In depth profile: ---

Vinnie Jones
Vinnie Jones
Vinnie Jones rose to prominence in the late '80's as a member of Wimbledon's FA Cup winning 'crazy gang', a veritable treasure trove of cult footballers. The hard man defender personified, Jones was responsible for one of English football's most iconic scenes, when he came up with a novel way of distracting an opponent by grabbing Paul Gascoine's testicles. A side-project presenting the infamous 'Soccer's Hard Men' video in 1992 earned him a fine from The FA for "bringing the game into disrepute." After retiring from football, he went on to use his hard man image as the basis for a flourishing movie career.
In depth profile: ---

Alexi Lalas
Alexi Lalas
Lalas was an American defender who seemed never to have truly made his mind up as to whether he wanted to be a footballer or a rock star. He dabbled in both, but proved more successful at the former. To date Lalas is the only American to have played in the Serie A, signed by Padova after the 1994 World Cup and playing for them for two seasons. Though his wild red hair and outrageous goatee must have drawn universal looks of horror in the desperately fashion conscious world of Italian football, he acquitted himself well on the field.
In depth profile: ---

Tony Adams
Tony Adams
The very personification of the stalwart defender, Adams joined Arsenal as a schoolboy and at age 21 became the youngest ever club captain. Though he never failed to put in a performance on the field, his life off it became increasingly overshadowed by his problems with alcohol. In a sense it only added to his appeal, but in 1996 Adams decided to quit drinking and publicly confessed to being an alcoholic.
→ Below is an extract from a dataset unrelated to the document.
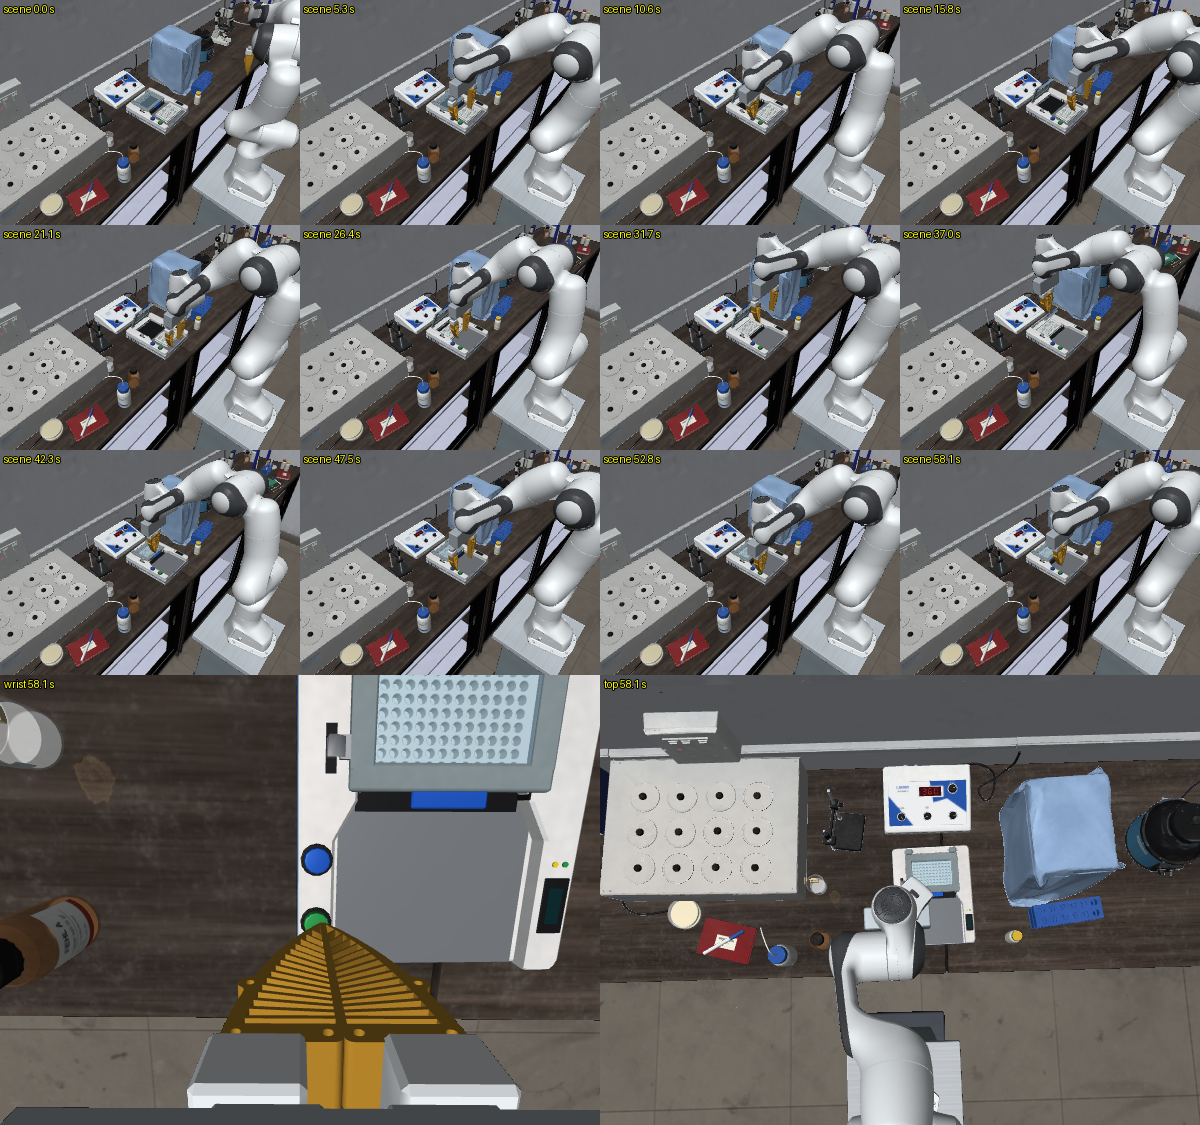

It marked the beginning of a personal renaissance that saw him publishing a autobiography called Addicted in which he detailed his struggle with alcoholism. Adams retired from professional football in 2002.
In depth profile: ---

Jean-Marie Pfaff
Jean-Marie Pfaff
Jean-Marie Pfaff was one of the mainstays of the Belgian national team during their very successful period in the 1980's, which culminated in the Belgians reaching the semi-final of the 1986 World Cup. Though he was an excellent goalkeeper first and foremost, widely recognized as one of the World's best, the secret for his enormous popularity lay in his colorful character. Always prepared to put on a show, 'El Simpatico' was universally loved by the fans. In a testament to the goalie's lasting popularity, Pfaff and his family became the stars of their very own reality-soap on Belgian TV in 2003.
In depth profile: ---

Paolo di Canio
Paolo di Canio
Undoubtedly one of the most bizarre characters in modern football. Di Canio has been capped for the Italian national team, but is most likely to be remembered for his uncanny ability to make himself the centre of controversy. Once famously pushing over an referee after being sent off, Di Canio recently caused an public outcry in Italy by choosing to greet Lazio Roma's hardcore fans, the 'Irriducibili', using the fascist salute. In this era of 'Football against Racism' it earned the self-avowed Duce aficionado a fine and suspension, but also of course eternal glory in the eyes of Lazio supporters.